Cleared for Takeoff

Posted: July 26, 2010 in Life

After coming out of a two-week stupefaction which was instigated by an unexpected and highly unwelcome summer cold, you’ll understand that it took quite a while to get the engine running again.  And it didn’t happen before the motor coughed its guts out.   The idea of “living life” took a backseat to daytime TV (which, by the way, I don’t recommend. )

I remember just sitting there with the apple core in one hand and the TV remote in the other.  I was in my wife-beater t-shirt, hair all on end, with a runny nose, staring out of one pulsing “pink-eye” inflamed eyeball at the TV set, as the Fresh Prince joked with his unsmiling uncle about something-or-0ther.   I thought maybe I should change the channel or just shut it off.  Maybe I should put the now-brown apple core in the garbage.  Instead, I sat there, mouth half-open (otherwise I would have suffocated from the nasal impediment), and the apple core just dangled there, not quite leaving my lax fingers, while I endured the crappy laugh-track-enhanced comedy.  For a full twenty minutes.

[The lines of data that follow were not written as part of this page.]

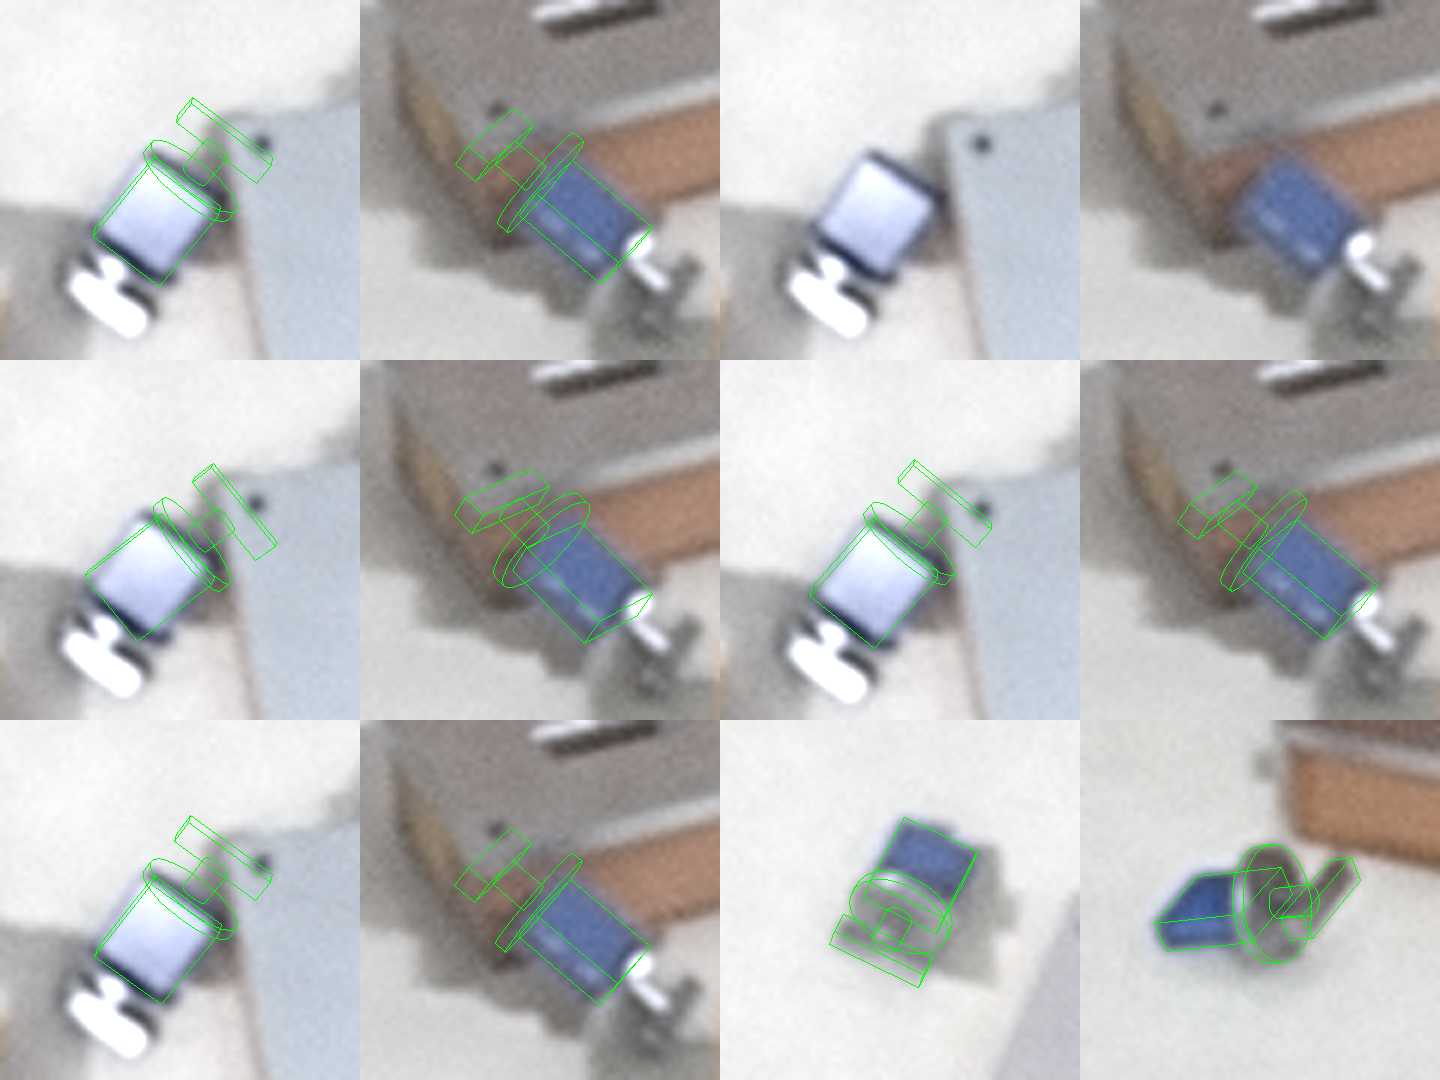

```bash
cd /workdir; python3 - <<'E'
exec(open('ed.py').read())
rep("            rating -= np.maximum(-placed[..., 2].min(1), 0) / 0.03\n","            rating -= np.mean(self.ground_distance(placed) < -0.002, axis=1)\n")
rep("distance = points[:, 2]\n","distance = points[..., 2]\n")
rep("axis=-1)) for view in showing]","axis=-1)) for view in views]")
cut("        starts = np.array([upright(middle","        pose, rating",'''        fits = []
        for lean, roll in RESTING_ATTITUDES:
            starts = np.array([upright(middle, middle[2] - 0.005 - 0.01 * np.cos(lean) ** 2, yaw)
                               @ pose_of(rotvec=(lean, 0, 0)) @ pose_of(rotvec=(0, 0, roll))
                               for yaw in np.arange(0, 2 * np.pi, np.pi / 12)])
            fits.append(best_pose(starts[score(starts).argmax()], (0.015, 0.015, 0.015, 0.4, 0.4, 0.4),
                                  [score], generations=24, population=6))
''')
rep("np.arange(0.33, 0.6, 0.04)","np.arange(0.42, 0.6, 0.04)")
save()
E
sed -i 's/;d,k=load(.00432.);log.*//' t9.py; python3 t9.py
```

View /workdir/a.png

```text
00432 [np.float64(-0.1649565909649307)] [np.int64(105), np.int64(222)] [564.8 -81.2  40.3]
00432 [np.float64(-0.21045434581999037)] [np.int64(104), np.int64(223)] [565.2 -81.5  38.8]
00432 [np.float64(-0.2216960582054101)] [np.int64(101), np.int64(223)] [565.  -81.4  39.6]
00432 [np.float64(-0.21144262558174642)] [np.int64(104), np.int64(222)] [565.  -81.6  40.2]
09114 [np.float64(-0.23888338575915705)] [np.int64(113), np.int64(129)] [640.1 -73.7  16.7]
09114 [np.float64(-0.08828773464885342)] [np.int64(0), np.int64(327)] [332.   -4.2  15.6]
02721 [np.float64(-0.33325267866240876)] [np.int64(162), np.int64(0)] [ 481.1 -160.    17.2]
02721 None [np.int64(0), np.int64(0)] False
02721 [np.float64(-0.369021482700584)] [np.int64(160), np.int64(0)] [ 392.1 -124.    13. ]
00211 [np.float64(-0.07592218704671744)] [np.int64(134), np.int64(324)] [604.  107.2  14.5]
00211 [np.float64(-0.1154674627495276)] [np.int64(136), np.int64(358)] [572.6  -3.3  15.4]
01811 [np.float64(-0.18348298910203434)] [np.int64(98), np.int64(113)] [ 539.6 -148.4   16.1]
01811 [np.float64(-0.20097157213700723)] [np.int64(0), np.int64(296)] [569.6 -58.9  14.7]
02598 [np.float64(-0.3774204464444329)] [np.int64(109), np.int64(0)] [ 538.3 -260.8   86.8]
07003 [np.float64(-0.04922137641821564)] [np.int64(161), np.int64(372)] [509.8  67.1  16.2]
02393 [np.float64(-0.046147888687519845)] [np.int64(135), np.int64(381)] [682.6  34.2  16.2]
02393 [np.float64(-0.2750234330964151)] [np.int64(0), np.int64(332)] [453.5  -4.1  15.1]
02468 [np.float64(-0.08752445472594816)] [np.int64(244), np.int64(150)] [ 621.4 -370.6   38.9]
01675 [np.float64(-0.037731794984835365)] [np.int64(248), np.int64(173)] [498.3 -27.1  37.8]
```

The whole two weeks was a write-off.  I spent the time sleeping.  Or waking up in a panic, as my pillow suddenly got threatened by an end run from my nose.   I bought food and didn’t eat it.   The lazy-boy chair endured countless hours accommodating my zombie ass.  I’m telling you – I was freaking miserable.

I hadn’t been sick like this for…what was it?  Three years.  At least.  And the only thing I could think was “man, I really need a woman to take care of me right now.” 

That’s right. I said it.  

Eventually though – thank God – you come out of it.   Eventually you can taste stuff again.  Smell it.   The chirping of birds no longer annoys you.  You sort of like it.   The sun is no longer a hammer to your eyeballs.  Instead it’s pleasant.  Inviting.  And warm.

The night before the day I was to go back to work, there was one last nightmare.   I was back working in a factory, doing excruciatingly dull labour.  The bright glare of the unforgiving factory lights shone down on the bare metal of the car skeletons as they screeched their way slowly down the line.  Bright welding sparks burnt your retinas, throwing everything into a momentary carbon of reality: black was white, and vice versa, for only a moment.  The pounding of hammers thrummed in your ears, in counterpoint to the unending anxious wail of hydraulic lifts.   A cloud of dirt smudged the air, making it difficult though not impossible to find your way to wherever it was your were going.    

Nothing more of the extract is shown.